I think it is important to pursue clarity on this process. Let’s start with the standard financial theory axiom that markets are fairly efficient – meaning stock prices reflect all available information given to the market. Traders then impound this information into prices. If Wal-Mart just raises wages for no reason, the stock price has to go down because this will negatively impact earnings and future earnings are a determinant of today’s stock price. While many investors buy and hold, I agree with my colleague that there are enough shares traded each day to have a considerable impact on the stock price.

Wal-Mart could argue that raising wages could actually help their bottom line, though. The reason is that this move may get politicians, advocacy groups, etc. off of their back and they would have to spend less money fighting them off and trying to defend themselves. If this is the case, Wal-Mart needs to spell this information out to the market and the true impact will be priced accordingly by traders in the market.

In a classic study (Rendleman, et. al, “Empirical Anomalies Based on Unexpected Earnings and the Importance of Risk Adjustments,” Journal of Financial Economics 10 (1982), it was shown that issuing earnings, without providing clear information why, tends to cause lingering effects on the stock price. This study segregated stocks based on earning surprises (ten deciles). Stocks which experience positive earning surprises tend to drift upwards after the announcement and stocks which experience negative earning surprises tend to drift downwards. Therefore, if Wal-Mart uses its PR juggernaut to prepare the market for a policy change that involves earnings adjustments thereby avoiding surprises, downward drifts can be minimal or non existent depriving management and stockholders with a justification for not paying its employees a living wage.

3 Comments:

Blogger KISSWeb said...

Isn't it intuitive that a sudden or rapid increase in pay from, say, $16,000 to $20,000 -- especially if the other family wage-earner can get something similar) will pay great dividends (figuratively, maybe more literally, too) in higher worker morale and better productivity?

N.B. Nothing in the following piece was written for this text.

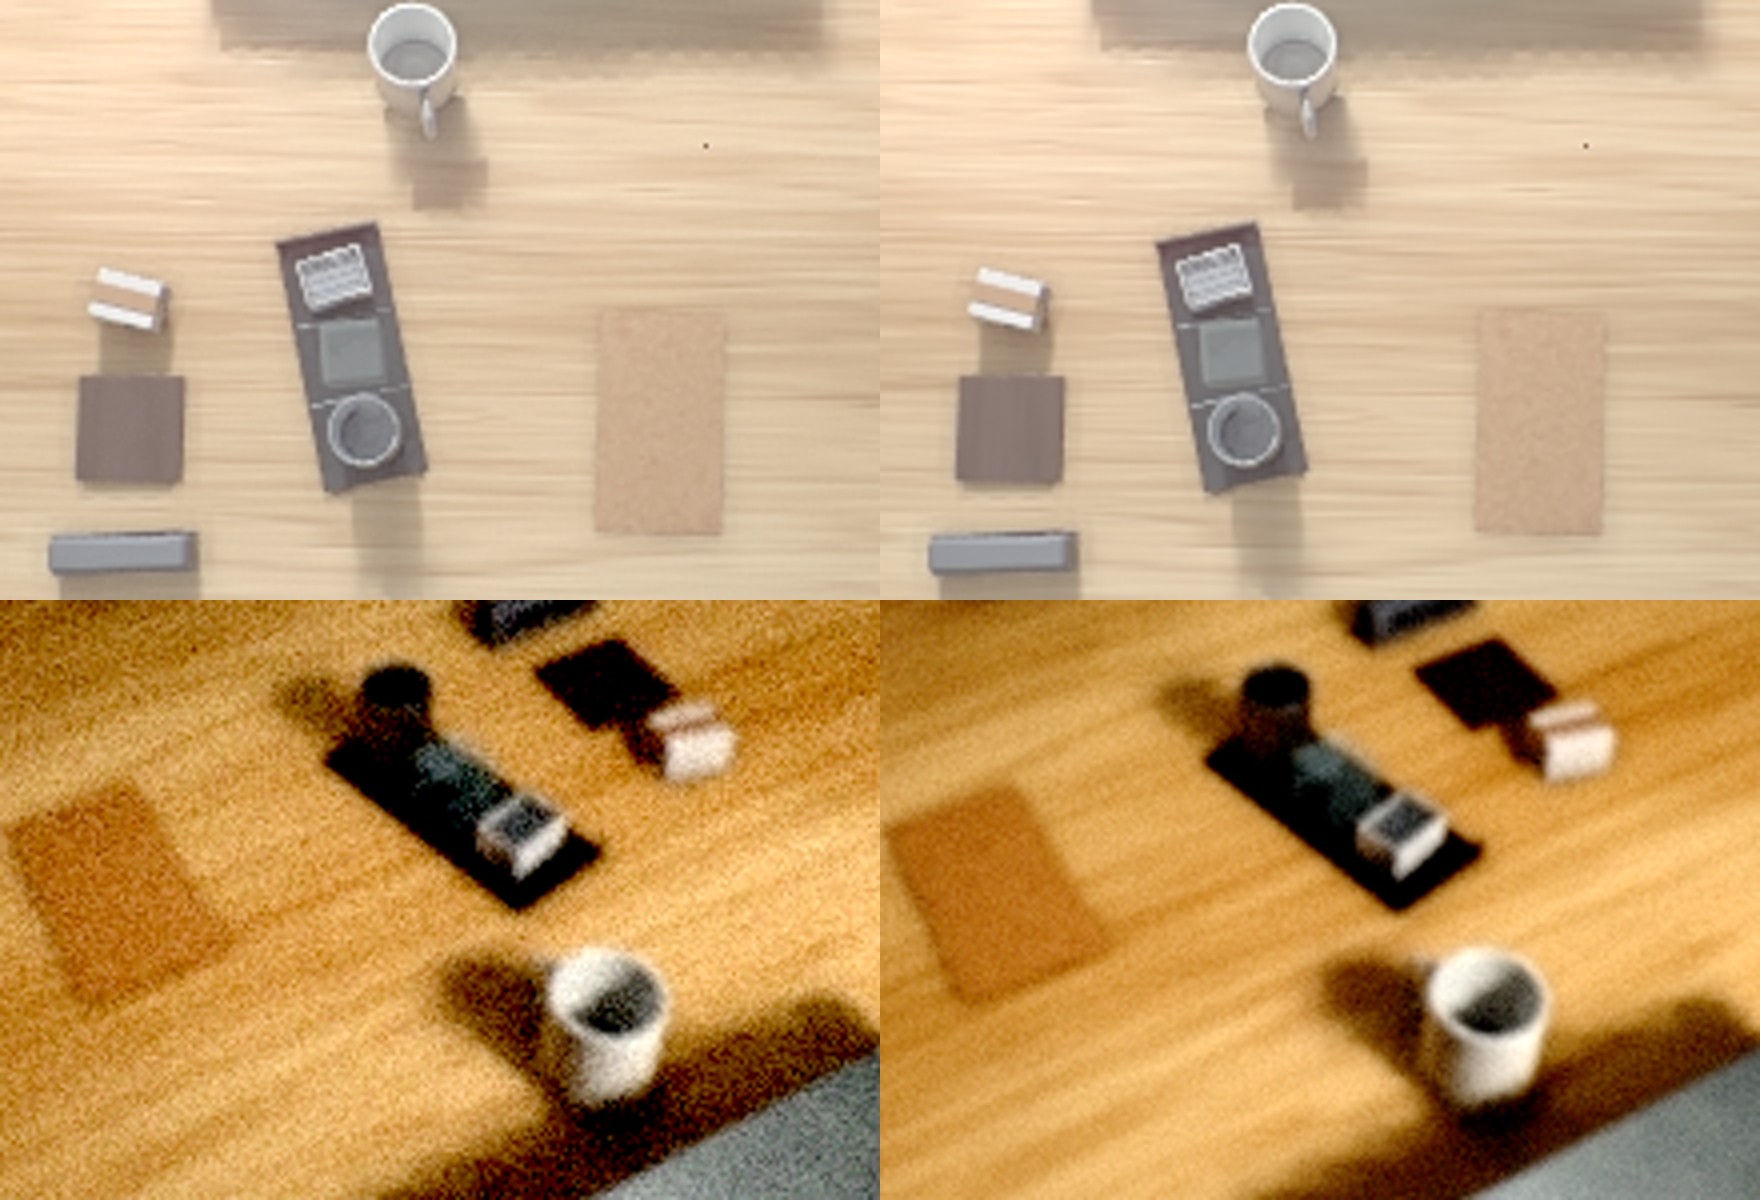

It's a lot easier to encourage smiling at the customer after you've given out a big raise.

5:37 PM  
Blogger ChiTom said...

Excellent! Thank you (both)-- always more to learn. I favor the raises, but wanted to see why and how Wal-Mart might be persuaded of reasonable corporate self-interest.

10:12 PM  
Anonymous Anonymous said...

There are proven benefits in providing fair compensation as illustrated by Cosco which pays substantially higher wages than Wal-Mart but is more profitable as noted by this author in the Blog at the end of last year.